This document outlines the multi-signature, multi-owner functionality used in IssuingEntity and Custodian contracts. Multisig functionality in KYCRegistrar contracts use a similar implementation, you can read about the differences in the registrar documentation.
It may be useful to also view the MultiSig.sol source code while reading this document.
Multisig contracts are based around the following key components:
- Authorities are a collection of one or more addresses permitted to call specific admin-level functionality. Each authority is assigned a unique ID.
- The owner is the highest authority, capable of creating or restricted other authorities.
- Each authority has a unique threshold value, which is the number of required calls to a function before it executes. This value cannot be greater the number of addresses associated with the authority.
Contracts that implement multisig require 2 arguments in the constructor:
address _owners: One or more addresses to associate with the contract owner. The address deploying the contract is not implicitely included within the owner list.
uint32 _threshold: The number of calls required for the owner to perform a multi-sig action.
The owner has the highest level of control over the contract. Associated addresses may always call any admin-level functionality.
Calling MultiSig Functions¶
All multi-sig functions return a single boolean to indicate if the threshold was met and the call succeeded. Functions that implement multi-sig include the following line of code, either at the start or after the initial require statements:
if (!_checkMultiSig()) return false;
Calls that fail to meet the threshold will trigger an event
MultiSigCall which includes the current call count and the threshold
value. Once a caller meets the threshold the event
MultiSigCallApproved will trigger, the call will execute, and the
call count will be reset to zero.
The number of calls to a function is recorded using a keccak hash of the call data. As such, it is required that each callingn address format their call data in exactly the same way.

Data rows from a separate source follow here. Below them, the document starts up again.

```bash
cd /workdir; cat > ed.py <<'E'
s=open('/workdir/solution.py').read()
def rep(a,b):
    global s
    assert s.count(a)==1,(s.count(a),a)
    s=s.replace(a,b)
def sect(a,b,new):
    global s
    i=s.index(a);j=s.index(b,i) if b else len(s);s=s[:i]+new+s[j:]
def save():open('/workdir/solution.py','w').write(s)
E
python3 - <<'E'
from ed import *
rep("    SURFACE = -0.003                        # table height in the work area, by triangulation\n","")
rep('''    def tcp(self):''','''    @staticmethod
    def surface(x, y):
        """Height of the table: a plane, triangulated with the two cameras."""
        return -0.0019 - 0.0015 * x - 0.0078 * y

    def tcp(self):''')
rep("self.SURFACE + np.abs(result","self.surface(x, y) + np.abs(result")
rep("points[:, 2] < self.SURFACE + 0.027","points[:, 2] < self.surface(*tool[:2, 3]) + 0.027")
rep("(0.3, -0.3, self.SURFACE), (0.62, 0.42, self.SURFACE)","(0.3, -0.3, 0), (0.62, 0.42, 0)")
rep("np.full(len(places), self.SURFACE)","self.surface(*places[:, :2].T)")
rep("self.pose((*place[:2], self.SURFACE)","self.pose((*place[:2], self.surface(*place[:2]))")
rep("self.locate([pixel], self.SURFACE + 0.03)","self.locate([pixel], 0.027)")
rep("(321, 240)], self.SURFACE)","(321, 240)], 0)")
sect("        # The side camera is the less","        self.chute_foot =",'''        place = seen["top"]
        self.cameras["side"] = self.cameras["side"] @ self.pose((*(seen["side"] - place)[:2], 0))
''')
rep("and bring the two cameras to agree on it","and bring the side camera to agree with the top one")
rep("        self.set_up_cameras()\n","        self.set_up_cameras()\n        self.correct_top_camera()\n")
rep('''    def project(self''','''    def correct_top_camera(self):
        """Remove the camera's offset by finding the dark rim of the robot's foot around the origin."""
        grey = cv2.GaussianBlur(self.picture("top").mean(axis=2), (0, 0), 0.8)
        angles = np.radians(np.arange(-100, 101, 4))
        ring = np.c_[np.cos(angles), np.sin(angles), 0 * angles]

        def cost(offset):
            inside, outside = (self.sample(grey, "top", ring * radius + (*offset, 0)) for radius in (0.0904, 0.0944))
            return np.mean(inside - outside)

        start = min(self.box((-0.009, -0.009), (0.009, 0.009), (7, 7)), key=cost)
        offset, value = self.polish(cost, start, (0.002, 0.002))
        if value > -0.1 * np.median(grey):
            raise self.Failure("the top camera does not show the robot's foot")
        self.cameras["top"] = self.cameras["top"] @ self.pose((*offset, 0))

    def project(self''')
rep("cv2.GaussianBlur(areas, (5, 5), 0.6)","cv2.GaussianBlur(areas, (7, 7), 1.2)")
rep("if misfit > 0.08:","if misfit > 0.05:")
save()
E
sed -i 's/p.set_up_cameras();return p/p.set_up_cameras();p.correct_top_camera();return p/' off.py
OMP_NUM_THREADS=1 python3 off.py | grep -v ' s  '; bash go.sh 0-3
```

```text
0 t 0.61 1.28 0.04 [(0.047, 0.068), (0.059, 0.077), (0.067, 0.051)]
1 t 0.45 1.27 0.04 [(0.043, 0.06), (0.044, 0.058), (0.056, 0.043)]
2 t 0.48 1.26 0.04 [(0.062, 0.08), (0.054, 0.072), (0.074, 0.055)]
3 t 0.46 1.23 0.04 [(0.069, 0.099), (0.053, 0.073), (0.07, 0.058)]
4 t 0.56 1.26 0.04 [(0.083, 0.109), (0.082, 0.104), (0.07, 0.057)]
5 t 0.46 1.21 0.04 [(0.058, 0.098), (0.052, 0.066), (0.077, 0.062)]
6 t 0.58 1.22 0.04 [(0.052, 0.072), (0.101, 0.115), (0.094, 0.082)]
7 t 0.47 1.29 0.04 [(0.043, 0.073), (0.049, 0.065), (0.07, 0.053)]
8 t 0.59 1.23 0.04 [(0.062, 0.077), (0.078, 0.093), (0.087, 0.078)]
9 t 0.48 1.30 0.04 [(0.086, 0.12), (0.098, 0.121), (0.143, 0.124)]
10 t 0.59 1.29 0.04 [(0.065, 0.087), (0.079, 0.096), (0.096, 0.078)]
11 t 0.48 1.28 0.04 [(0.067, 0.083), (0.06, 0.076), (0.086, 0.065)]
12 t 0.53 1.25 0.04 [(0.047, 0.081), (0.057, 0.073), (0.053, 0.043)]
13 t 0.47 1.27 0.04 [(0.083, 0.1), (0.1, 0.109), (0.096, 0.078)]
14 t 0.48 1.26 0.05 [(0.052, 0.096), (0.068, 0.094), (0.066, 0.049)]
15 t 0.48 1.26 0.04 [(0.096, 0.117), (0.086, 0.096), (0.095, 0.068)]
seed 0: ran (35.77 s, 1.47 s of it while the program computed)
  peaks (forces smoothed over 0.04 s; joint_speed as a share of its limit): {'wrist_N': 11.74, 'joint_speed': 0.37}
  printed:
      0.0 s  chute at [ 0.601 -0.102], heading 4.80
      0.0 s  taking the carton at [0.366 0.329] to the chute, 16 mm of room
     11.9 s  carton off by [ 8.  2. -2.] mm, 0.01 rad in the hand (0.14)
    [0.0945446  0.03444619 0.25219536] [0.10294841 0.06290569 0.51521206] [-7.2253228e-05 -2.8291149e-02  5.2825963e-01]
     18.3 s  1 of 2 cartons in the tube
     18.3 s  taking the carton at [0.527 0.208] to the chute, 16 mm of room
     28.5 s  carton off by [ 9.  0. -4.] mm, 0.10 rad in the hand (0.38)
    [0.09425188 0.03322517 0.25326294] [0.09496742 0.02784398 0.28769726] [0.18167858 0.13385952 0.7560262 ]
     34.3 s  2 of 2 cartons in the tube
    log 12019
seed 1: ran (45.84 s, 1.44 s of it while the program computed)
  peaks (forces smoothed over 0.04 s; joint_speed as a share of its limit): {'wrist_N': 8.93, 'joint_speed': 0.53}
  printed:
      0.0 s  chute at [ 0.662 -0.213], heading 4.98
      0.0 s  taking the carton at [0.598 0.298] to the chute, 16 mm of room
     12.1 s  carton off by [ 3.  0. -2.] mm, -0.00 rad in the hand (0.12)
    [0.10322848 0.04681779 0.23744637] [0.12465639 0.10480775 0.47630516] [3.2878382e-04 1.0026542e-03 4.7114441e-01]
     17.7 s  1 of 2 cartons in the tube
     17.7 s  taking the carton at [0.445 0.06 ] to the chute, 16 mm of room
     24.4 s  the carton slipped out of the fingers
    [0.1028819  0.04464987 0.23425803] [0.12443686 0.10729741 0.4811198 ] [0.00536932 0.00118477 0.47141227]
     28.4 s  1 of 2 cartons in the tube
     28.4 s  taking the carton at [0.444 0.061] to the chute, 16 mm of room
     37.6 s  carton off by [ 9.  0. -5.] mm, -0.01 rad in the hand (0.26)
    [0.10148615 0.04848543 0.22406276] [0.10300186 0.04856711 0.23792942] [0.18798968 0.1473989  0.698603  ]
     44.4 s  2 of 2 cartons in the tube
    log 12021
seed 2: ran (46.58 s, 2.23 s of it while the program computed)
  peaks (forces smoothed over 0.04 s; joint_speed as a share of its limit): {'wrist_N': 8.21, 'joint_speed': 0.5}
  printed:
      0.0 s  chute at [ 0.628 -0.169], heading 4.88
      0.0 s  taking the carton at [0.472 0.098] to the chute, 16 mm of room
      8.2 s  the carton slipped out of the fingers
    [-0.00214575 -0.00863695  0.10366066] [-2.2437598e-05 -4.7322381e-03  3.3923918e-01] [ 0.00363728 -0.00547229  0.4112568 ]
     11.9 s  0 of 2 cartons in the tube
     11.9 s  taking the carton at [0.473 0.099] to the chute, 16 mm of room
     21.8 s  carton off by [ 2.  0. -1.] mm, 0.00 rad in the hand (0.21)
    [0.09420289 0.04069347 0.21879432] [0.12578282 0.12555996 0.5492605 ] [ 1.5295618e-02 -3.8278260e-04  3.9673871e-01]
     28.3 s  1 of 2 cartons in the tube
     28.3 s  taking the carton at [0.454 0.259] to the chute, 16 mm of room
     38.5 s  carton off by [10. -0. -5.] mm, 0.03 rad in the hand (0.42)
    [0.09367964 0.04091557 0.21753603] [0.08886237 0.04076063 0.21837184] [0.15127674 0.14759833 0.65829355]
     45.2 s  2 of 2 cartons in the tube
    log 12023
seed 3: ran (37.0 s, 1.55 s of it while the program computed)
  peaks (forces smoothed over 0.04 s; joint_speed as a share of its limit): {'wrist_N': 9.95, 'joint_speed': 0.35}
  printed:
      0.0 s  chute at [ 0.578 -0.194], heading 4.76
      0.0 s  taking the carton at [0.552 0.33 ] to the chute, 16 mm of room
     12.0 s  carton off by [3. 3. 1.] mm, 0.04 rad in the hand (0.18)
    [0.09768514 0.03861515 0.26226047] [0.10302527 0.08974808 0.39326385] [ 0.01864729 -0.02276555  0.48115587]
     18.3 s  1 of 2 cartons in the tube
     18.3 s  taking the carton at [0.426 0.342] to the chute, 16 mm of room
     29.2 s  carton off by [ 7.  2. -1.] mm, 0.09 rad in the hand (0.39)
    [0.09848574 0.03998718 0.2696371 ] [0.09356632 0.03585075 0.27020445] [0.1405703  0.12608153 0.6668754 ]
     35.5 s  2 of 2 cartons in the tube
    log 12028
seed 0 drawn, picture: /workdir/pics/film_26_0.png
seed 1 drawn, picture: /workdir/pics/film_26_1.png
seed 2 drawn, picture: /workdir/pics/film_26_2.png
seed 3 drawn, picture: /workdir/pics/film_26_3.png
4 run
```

Repeating a multi-sig call from the same address before reaching the threshold will revert.
Implementing MultiSig in External Contracts¶
checkMultiSigExternal, it is possible to implement
multi-sig functionality in external contracts with the same set of
authorities. The function arguments are:
bytes4 _sig: The original function signature being called
bytes32 _callHash: a keccak hash of the original calldata
To implement this in an external contract, you would use the following code:
bytes32 _callHash = keccak256(msg.data); if (!MultiSigContract.checkMultiSigExternal(msg.sig, _callHash)) return false;
checkMultiSigExternal relies on tx.origin to verify that the
original caller is an approved authority. Permissions are chekced
against the signature value in the same way as with an internal call.
The recorded keccak hash of the call is formed by joining the address of
the calling contract, the signature, and the supplied call hash. As such
it is impossible to exploit the external call to advance the count on
internal multisig events.
An imporant security consideration: If an external contract includes a function with the same signature as a one inside the multi-sig contract, it will be impossible to set unique permissions for each function. Developers and auditors of external contracts should always keep this in mind.